For those looking to protect their wealth and grow it more slowly, rather than putting their eggs solely into the stock market, Paul Angell, head of investment research at AJ Bell, has highlighted funds that he believes should be on cautious investors’ watchlists in 2025.

First up is the £1.2bn TwentyFour Corporate Bond fund, managed by Chris Bowie, Gordon Shannon, Graeme Anderson and Diana Chiu. It is a risk-aware sterling corporate bond fund with analysts focusing on multi-sector bonds, investment-grade bonds and asset-backed securities. Angell said the team has “impressive expertise” in these areas.

“The managers of this fund target superior risk-adjusted returns versus peers, and the fund is therefore often cautiously positioned within its peer group,” he added.

“Whilst the shape of the portfolio in recent years has tended to include an underweight to interest rate risk, offset by an overweight to credit risk, the fund has actually been underweight both interest rate and credit risk of late, given the managers’ caution around the tight level of credit spreads.”

Over five years the fund has made a small loss of 0.8%, better than average in the IA Sterling Corporate Bond sector, and over the past 12 months it has risen to the top quartile of its peer group with a return of 6.2%.

Performance of fund vs sector over 5yrs

Source: FE Analytics

At present, the fund is expected to yield around 5.7% in 2025, something it should be able to do “providing no major pull-backs in credit spreads”. This is “still attractive thanks to the now higher risk-free rate in the UK”, said Angell, who added that there is “further potential for capital returns should interest rate expectations in the UK fall”.

Another option for the risk-averse is Personal Assets Trust, a defensive multi-asset investment company run by FE fundinfo Alpha Manager Sebastian Lyon, who puts an emphasis on capital preservation.

“The manager tends to invest in traditional asset classes (equities, government bonds and gold), and is reactive to market opportunities with his weightings to these core asset classes,” said Angell.

However, this does not sacrifice returns during the good times. Indeed, during the bull runs in 2023 and 2024, the trust was an above-average performer in the IT Flexible Investment sector.

Performance of fund vs sector and benchmark over 10yrs

Source: FE Analytics

The only year the trust failed to beat its average peer over the past decade was 2017, showing its consistency in a range of market environments.

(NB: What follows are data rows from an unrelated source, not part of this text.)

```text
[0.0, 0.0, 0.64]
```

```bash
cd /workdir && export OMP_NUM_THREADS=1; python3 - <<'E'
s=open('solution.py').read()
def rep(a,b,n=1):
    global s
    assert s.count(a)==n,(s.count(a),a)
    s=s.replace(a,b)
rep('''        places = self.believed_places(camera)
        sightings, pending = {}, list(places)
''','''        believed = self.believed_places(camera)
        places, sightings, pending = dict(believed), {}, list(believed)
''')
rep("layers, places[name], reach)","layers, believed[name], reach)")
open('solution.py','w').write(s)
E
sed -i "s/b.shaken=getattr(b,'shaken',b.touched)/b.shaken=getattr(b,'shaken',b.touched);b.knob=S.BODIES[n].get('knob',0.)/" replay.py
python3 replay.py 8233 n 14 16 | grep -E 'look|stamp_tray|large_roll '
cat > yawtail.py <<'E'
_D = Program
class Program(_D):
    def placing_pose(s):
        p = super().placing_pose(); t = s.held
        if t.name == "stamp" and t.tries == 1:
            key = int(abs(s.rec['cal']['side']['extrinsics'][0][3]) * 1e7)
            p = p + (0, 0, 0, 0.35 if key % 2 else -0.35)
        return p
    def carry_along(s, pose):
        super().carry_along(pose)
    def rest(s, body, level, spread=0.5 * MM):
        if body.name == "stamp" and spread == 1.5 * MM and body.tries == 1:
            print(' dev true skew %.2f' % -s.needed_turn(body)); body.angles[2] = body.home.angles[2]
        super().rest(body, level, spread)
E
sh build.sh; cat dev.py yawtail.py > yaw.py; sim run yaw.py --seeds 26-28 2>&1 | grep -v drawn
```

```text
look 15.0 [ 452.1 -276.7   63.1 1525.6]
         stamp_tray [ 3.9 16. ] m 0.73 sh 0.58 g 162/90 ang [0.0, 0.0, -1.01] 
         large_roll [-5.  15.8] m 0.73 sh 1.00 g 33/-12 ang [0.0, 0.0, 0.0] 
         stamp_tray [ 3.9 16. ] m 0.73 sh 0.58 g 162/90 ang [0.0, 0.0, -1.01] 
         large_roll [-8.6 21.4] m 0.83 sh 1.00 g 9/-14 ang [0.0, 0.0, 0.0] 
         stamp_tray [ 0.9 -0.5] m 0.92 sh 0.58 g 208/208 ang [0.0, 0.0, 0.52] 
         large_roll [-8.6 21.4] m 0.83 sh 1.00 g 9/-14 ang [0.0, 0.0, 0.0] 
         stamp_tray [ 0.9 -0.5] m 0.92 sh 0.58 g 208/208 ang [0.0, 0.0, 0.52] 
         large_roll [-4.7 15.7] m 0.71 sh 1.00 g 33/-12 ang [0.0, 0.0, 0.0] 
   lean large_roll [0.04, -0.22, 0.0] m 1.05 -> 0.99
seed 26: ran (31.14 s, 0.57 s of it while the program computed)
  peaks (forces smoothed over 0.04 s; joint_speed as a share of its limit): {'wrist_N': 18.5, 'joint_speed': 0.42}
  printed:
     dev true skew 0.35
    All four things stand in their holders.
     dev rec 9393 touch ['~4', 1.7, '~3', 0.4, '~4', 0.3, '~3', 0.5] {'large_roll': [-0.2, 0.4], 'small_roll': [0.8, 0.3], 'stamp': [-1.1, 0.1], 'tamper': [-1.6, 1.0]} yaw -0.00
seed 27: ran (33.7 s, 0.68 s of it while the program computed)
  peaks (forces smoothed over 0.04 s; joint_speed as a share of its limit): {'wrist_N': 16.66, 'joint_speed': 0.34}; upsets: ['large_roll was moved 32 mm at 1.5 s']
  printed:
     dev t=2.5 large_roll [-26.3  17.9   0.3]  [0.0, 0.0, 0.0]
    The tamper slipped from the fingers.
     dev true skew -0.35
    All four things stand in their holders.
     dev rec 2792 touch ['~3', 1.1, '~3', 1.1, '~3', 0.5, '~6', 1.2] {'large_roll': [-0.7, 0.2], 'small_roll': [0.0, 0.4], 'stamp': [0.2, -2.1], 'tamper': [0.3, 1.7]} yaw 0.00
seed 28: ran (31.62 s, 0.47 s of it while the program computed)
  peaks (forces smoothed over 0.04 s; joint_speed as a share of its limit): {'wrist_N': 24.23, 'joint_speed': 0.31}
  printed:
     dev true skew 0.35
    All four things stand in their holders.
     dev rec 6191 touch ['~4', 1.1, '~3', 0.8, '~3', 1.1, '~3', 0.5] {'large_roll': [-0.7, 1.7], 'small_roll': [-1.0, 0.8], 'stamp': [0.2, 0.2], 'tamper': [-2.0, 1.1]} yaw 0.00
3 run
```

“Despite being invested in major, liquid asset classes, the trust still takes on market risk, and there is therefore no guarantee the trust will protect capital over any period. That said, the trust’s long-term performance has been good, delivering a solid return profile with significantly less volatility than wider markets,” said Angell.

The trust thrived in 2022 and 2020 when markets were choppy and is known for “holding up when riskier assets, such as equities and credit, sell off”.

 

Income investors

Another option for investors who do not want to become reliant on volatile US growth stocks could be to look for income producers. These funds are typically used by those in retirement who are looking to earn a living from their pension, so tend to be more defensive.

Aegon High Yield Bond is on the higher end of the risk spectrum in the bond space but is worthy of inclusion, according to Angell.

Managed by Thomas Hansen and Mark Benbow, the fund is entirely index agnostic as they believe “passively investing in a high yield index is nonsensical given indices are weighted to the most indebted businesses,” he said.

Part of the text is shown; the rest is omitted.